NFCRC In the News


The need is not going to end with Ukraine




When Russian forces invaded Ukraine, Iryna Zenyuk watched as the war unfolded in her childhood home.

"I woke up with the news and went to bed with the news," Zenyuk, an associate professor of chemical and biomolecular engineering at the University of California at Irvine, said. "I'm as far away from Ukraine as I can be."

Soon, though, Zenyuk, who came to the United States at 15 and still has family and professional colleagues in Ukraine, decided she had to do more. She began to lay groundwork to bring Ukrainian scientists and other scholars displaced by the fighting to Irvine.

Zenyuk was able to turn to a colleague for guidance — Jane O. Newman, a professor of comparative literature, started a campus chapter of Scholars at Risk, an international network of individuals and institutions that supports displaced scholars and promotes academic freedom, five years ago. Recently, she worked to sponsor four Afghan professors, including a human-rights lawyer and an advocate for women's education, at Irvine.
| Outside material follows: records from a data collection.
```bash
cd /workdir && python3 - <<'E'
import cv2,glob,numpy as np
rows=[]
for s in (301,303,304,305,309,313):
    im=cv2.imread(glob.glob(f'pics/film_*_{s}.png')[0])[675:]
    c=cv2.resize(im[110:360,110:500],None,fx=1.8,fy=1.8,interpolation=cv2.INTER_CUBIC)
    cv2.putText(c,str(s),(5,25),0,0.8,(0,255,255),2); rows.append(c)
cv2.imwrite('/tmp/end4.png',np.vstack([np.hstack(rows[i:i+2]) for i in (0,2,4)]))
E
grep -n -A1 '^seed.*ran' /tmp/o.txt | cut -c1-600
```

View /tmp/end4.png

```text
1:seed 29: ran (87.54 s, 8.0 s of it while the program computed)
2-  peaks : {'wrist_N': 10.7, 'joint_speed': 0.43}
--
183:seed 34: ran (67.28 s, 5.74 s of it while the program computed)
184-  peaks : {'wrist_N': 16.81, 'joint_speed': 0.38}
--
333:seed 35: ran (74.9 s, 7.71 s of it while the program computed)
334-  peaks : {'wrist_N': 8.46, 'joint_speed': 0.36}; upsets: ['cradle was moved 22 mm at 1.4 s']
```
Newman gave Zenyuk a roadmap to move ahead. She has begun a crowdfunding campaign with a goal of raising $100,000 to support the scholars' needs and made fund-raising trips to New York and Los Angeles, which have large Ukrainian diaspora communities. Irvine's vice provost for research committed $25,000 in funding. Now, Zenyuk is working to identify potential academic positions for displaced researchers.

Irvine isn't alone in opening its doors to professors fleeing the war in Ukraine. Other colleges, such as Purdue and Brown Universities, have committed to hosting displaced scholars. Robert Quinn, executive director of the Scholars at Risk Network, said there are already efforts underway to welcome Ukrainian academics into European universities, where many have robust networks. Along with Scholars at Risk, the Institute of International Education's Scholar Rescue Fund helps identify and vet scholars and provides some fellowship funds.

Yet there can be challenges to supporting scholars displaced by war and other threats to their safety and academic freedom. It can be more difficult to rally campus and community support for displaced scholars without a high-profile crisis to galvanize attention. And such programs are often reliant on the efforts of faculty and staff volunteers who are juggling other responsibilities.

The work required to sponsor a displaced professor or researcher is substantial: In addition to temporary positions, they typically need housing, clothing and furniture, health care, and travel and visa assistance. They may have families in need of English lessons, help securing cell phones and driver's licenses, and assistance in getting their children into local schools.

"I'm a scholar of 16th- and 17th-century European history," Newman said. "I never thought I'd know so much about the visa process."

Newman and Zenyuk said Irvine administrators have supported their work, and all 10 University of California campuses now have Scholars at Risk chapters. Still, both professors said they would like the university system to have a formal displaced-scholars program, with dedicated funding and staff members.

Some of the barriers to aiding threatened scholars are beyond higher ed's control — many Afghan academics, for example, are still waiting to secure visas to come to the United States. But having infrastructure on campuses can make efforts to support scholars more sustainable, especially when threats against academics don't make the headlines, as they have in Ukraine and Afghanistan.

"It's not enough to respond to the crisis of the moment," said Newman, who also currently sponsors a professor who fled Cameroon's civil war. Assisting such scholars isn't just altruistic — visiting academics are often outstanding scholars and their presence enriches American campuses, she said. It also fits with colleges' global missions.

For Zenyuk, "What is happening in Ukraine is personal to me," she said. "But the need is not going to end with Ukraine."